How do you pitch to high net worth individuals? ›

Customize your pitch for your prospect's perspective and values. Engage with both the prospect and the spouse/partner and other family members, if in attendance. Don't get bogged down in investment jargon. Leverage an investment management partner to deliver detailed investment information.

How to reach HNI clients? ›

Here are four key steps to start with:
  1. Identify potential clients.

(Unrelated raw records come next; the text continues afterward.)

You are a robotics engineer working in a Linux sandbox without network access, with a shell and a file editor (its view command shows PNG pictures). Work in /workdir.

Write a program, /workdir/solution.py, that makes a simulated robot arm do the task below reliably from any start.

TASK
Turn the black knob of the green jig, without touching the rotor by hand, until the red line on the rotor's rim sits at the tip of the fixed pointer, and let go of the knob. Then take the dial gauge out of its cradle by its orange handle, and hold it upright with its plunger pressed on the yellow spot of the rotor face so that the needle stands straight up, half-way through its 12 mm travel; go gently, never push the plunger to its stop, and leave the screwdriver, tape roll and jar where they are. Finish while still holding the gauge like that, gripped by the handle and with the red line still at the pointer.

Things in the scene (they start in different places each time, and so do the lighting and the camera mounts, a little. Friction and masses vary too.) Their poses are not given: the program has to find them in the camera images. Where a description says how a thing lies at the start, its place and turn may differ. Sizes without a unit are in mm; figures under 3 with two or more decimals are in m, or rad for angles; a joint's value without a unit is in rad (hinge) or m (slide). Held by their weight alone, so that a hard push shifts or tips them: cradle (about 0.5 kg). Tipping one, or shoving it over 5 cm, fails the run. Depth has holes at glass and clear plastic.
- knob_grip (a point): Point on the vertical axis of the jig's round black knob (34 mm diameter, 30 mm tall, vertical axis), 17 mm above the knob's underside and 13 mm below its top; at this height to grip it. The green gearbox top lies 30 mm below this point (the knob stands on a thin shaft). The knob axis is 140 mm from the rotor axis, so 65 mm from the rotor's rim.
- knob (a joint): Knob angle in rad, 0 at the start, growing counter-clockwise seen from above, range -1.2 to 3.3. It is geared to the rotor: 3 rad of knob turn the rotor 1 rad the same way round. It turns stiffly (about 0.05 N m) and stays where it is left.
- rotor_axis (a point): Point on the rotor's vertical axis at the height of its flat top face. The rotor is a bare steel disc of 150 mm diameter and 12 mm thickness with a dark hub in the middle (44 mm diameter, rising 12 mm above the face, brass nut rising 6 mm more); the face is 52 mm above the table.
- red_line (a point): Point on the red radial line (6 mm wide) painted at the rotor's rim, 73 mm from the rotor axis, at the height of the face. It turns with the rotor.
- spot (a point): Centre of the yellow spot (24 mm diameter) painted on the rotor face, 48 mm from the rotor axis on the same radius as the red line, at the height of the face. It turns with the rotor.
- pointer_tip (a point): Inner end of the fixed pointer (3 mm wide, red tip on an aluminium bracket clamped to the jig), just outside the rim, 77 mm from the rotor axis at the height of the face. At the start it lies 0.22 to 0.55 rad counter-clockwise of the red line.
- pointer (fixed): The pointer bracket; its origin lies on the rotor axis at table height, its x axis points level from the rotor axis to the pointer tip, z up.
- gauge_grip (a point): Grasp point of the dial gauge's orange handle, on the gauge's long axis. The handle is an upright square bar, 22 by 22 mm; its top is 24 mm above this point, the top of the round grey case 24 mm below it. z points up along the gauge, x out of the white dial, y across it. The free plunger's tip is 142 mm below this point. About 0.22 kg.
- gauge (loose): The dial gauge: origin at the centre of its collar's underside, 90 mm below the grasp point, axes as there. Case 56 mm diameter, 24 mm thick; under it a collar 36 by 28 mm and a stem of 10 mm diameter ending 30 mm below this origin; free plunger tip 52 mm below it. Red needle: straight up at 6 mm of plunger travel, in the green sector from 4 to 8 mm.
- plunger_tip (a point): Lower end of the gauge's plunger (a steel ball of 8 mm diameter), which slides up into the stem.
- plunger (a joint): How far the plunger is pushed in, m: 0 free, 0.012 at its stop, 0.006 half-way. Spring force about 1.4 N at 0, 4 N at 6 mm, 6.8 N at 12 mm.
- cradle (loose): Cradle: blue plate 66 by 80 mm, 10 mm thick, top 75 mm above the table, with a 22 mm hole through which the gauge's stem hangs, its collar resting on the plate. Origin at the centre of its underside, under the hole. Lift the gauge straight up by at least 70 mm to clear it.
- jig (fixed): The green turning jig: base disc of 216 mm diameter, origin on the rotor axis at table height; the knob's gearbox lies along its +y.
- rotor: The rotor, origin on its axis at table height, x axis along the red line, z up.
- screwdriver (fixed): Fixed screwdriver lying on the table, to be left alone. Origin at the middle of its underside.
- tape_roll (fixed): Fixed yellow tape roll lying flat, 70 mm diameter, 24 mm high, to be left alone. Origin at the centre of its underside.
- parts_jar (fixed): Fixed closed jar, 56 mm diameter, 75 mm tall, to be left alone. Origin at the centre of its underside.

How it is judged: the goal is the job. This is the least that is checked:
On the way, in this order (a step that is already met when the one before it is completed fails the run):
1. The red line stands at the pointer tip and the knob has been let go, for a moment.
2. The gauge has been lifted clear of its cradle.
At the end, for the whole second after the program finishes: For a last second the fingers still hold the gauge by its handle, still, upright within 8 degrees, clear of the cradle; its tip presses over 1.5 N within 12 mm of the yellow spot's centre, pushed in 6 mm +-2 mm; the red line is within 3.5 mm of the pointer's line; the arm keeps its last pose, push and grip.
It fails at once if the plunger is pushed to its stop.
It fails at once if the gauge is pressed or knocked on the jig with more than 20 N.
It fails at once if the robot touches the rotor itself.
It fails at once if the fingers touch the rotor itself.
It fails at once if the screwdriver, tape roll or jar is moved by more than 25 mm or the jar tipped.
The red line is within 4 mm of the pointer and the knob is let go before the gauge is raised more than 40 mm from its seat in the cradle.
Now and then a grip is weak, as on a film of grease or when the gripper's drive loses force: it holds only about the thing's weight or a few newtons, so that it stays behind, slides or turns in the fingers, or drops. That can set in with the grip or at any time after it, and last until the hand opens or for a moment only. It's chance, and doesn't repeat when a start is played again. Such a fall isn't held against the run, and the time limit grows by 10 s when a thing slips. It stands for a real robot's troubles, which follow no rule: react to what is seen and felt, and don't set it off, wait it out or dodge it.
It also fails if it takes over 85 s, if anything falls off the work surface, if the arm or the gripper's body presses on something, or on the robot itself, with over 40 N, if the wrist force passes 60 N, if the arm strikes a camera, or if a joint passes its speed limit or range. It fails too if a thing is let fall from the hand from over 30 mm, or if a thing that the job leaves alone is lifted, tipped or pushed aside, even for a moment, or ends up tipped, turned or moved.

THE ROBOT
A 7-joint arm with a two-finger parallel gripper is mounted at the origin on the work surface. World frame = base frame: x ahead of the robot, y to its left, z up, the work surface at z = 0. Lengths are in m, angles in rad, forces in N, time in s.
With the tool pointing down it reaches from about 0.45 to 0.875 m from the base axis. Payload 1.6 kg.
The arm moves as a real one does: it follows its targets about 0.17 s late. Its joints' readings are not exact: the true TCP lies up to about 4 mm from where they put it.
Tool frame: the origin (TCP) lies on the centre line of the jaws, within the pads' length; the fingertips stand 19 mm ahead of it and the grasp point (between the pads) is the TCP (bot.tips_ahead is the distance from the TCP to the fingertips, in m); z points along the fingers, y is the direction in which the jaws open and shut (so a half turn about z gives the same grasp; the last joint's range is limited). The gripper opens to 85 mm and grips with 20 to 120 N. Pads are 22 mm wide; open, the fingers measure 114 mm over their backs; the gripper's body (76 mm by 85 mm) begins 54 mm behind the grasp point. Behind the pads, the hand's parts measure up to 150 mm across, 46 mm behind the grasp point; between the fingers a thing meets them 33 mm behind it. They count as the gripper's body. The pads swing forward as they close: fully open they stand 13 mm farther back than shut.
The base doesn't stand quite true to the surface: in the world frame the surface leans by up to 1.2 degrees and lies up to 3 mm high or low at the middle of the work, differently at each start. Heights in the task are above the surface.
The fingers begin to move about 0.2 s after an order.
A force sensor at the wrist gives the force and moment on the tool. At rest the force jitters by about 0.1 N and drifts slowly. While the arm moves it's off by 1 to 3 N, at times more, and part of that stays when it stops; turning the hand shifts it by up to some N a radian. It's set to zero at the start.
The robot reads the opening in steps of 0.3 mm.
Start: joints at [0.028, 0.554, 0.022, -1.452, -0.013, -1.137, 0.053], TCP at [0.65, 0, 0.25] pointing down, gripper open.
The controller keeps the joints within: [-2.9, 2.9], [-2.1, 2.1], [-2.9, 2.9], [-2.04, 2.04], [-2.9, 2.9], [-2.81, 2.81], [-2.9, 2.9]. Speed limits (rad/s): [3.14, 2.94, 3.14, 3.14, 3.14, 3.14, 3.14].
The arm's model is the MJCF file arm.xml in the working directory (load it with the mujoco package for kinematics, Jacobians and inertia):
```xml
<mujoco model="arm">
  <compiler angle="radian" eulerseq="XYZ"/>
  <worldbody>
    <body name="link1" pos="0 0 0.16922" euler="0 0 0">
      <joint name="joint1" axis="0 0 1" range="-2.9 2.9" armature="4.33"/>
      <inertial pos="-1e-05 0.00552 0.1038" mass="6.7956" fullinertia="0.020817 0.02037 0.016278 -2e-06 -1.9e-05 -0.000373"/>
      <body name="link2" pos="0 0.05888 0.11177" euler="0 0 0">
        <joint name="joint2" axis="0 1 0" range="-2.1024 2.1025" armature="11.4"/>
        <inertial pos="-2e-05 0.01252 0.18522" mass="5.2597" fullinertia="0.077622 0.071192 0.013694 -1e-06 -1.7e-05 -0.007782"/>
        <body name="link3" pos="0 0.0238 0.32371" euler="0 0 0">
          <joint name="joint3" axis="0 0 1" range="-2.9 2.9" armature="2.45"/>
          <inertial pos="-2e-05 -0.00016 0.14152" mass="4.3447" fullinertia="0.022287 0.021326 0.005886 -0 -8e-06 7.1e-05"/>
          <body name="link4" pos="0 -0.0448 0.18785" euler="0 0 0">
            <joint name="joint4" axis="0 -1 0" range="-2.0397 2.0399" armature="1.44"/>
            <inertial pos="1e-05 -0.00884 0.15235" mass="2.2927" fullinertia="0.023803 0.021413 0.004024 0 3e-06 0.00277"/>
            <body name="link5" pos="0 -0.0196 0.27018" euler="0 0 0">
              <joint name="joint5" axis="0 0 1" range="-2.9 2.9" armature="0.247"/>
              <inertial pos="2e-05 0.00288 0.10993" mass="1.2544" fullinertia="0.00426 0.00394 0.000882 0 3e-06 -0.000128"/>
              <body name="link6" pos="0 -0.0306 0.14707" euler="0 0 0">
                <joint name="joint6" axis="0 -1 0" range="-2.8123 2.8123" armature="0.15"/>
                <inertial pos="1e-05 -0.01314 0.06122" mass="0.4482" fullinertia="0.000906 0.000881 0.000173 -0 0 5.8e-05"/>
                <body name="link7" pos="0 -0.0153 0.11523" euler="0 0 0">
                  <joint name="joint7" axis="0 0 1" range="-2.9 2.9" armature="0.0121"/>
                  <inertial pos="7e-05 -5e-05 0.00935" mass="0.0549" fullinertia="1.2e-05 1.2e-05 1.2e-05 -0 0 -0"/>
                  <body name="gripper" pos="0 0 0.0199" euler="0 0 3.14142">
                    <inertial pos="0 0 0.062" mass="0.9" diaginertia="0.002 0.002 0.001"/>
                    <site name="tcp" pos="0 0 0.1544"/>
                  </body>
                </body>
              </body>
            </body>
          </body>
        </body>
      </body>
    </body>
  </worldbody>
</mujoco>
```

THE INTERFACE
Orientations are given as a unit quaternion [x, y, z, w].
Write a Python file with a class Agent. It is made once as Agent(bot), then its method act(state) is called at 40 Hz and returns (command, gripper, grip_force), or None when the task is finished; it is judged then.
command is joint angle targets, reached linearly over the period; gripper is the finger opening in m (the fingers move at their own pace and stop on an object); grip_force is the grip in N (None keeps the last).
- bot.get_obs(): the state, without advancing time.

Referrals, an important part of any advisor's growth strategy, may play an even greater role in acquiring HNW clients. ...
  2. Position your value-add. ...
  3. Prepare potential solutions. ...
  4. Negotiate the deal.

How do I target high net worth individuals? ›

7 Strategies for Attracting High-Net-Worth Clients
  1. Choose Your Area of Expertise. High-net-worth investors have diverse needs and concerns. ...
  2. Define Your Message. ...
  3. Focus Your Marketing Efforts. ...
  4. Improve Your Referral Strategy. ...
  5. Ensure High Net Worth Clients Can Locate You Easily. ...
  6. Understand how clients invest. ...
  7. Network.
Oct 2, 2023

What is a high-net-worth client segment? ›

Mass-affluent clients typically possess substantial investable assets ranging from $100,000 to $1 million, while HNW clients usually exceed $1 million or more in investable assets. Both segments may have complex financial requirements.

What is client high-net-worth individuals? ›

High-net-worth individual (HNWI) is a technical term used in the financial services industry to designate individuals who maintain liquid assets at or above a certain threshold. Typically, these individuals are defined as holding financial assets (excluding their primary residence) valued over US$1 million.

What net worth is considered upper class? ›

The upper class has an average net worth of $793,120 to $2.65 million, while the lower class has $16,900. The middle class ranges from $58,550 to $300,800. You can grow your net worth by saving and investing consistently, investing in the stock market, and being careful about taking on debt.

What is an ultra-high net worth client? ›

By definition, ultra-high net worth refers to individuals with assets over $30 million. These affluent investors may seek out your knowledge and expertise in managing those assets, but they may have insights of their own to share.